Não houve melhora no desempenho dos alunos brasileiros em leitura e em ciências desde 2000 e 2003, respectivamente. Em matemática, houve uma melhora entre 2003 e 2012, mas piorou de 2012 a 2015. O Inep publicou, no começo de junho de 2018, o relatório de acompanhamento das metas do Plano Nacional de Educação (PNE). Das 20 metas, só uma está dentro do esperado. Pior ainda, houve um pequeno aumento no porcentual de alunos do 3º ano que não possuem a proficiência esperada em leitura (analfabetos funcionais).

Por outro lado, o gasto por aluno no Brasil, expresso em porcentagem do PIB per capita, praticamente dobrou no mesmo período (ainda que tenha sido destinado de forma desigual entre os níveis de ensino). Isso sugere que o sistema educacional é ineficaz na distribuição e ineficiente na aplicação dos recursos disponíveis, pois, apesar de ter-se quase dobrado o volume de recursos, não houve melhoria no desempenho dos alunos. Infelizmente não tivemos “conquistas” na educação básica nos últimos 18 anos, apenas aumento de gastos (não podemos dizer investimento, pois não houve retorno). Quando falo em conquista, refiro-me a ensinar cada criança e cada jovem a ser capaz de fazer contas e operações mais complexas, entender conceitos, interpretar textos, analisar opções, avaliar alternativas, tomar decisões, resolver problemas da vida cotidiana e ser criativo. Afinal, o objetivo da educação escolar é ensinar, e o que é aprendido é a medida do que e do como se ensina: se não há aprendizado é porque o ensino é falho, ineficiente e ineficaz, seja por quais razões forem. Nessas circunstâncias, colocar mais dinheiro no sistema equivale a jogar dinheiro fora; é preciso antes identificar, atacar e eliminar as causas que estão na raiz da ineficiência do sistema.

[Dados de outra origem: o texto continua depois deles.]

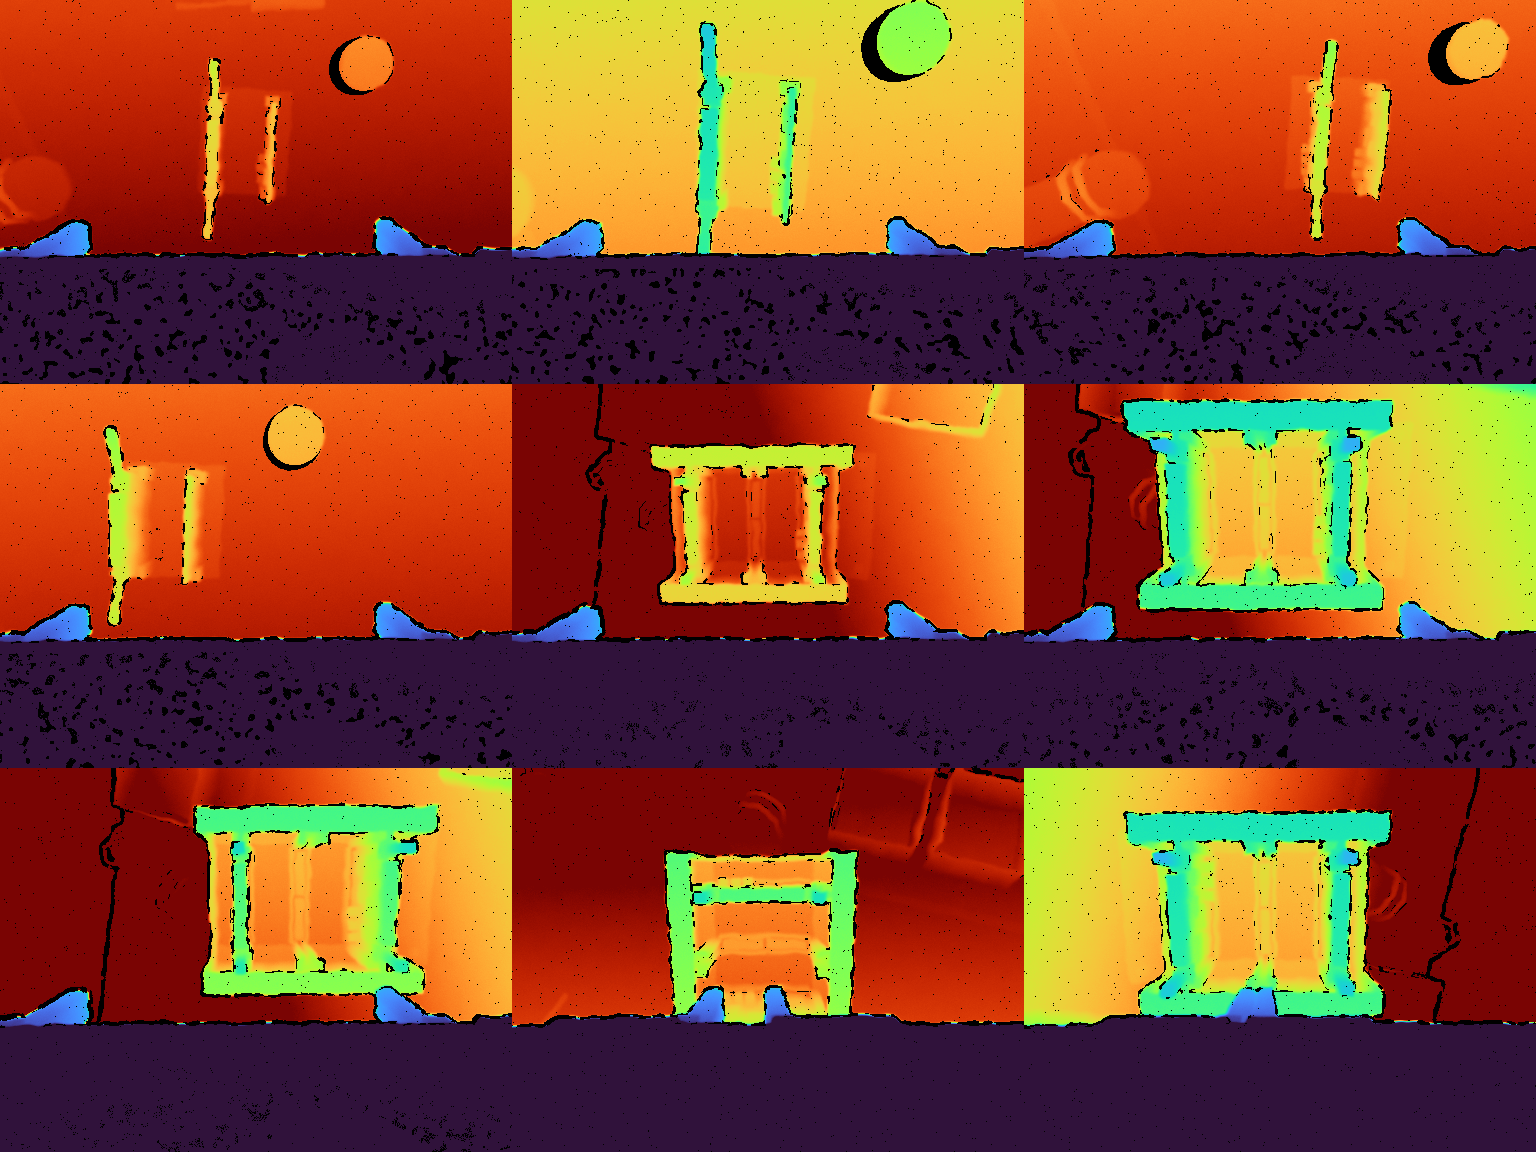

Nós, profissionais da educação, precisamos nos incomodar com esses resultados; eles são o espelho do nosso trabalho. Não estou jogando o jogo da culpa, mas chamando-nos coletivamente à razão por uma questão de responsabilidade profissional, social e moral. Precisamos fazer um exercício sério de introspecção e metacognição como ponto de partida. Se sabemos ensinar, por que não ensinamos? Se não sabemos ensinar, o que nos falta aprender? A metacognição é o único caminho que permite identificar nossas deficiências e nossos pontos fortes, bem como as estratégias para aprender com eles. Só ela pode levar-nos a ter a humildade de saber buscar o auxílio necessário. É preciso que compreendamos, honestamente, o que nos está faltando para ser capaz de ensinar melhor. É preciso que saibamos como desenvolver as habilidades necessárias para bem cumprir com nossas responsabilidades profissionais e sociais. Essa é a parte que nos cabe e por onde devemos começar. Depois que a tivermos cumprido com louvor, certamente teremos o necessário respaldo moral para olhar para outros agentes (governo, família, comunidade etc.) e ajudá-los a fazer a parte deles. Antes disso, falta-nos autoridade para tal.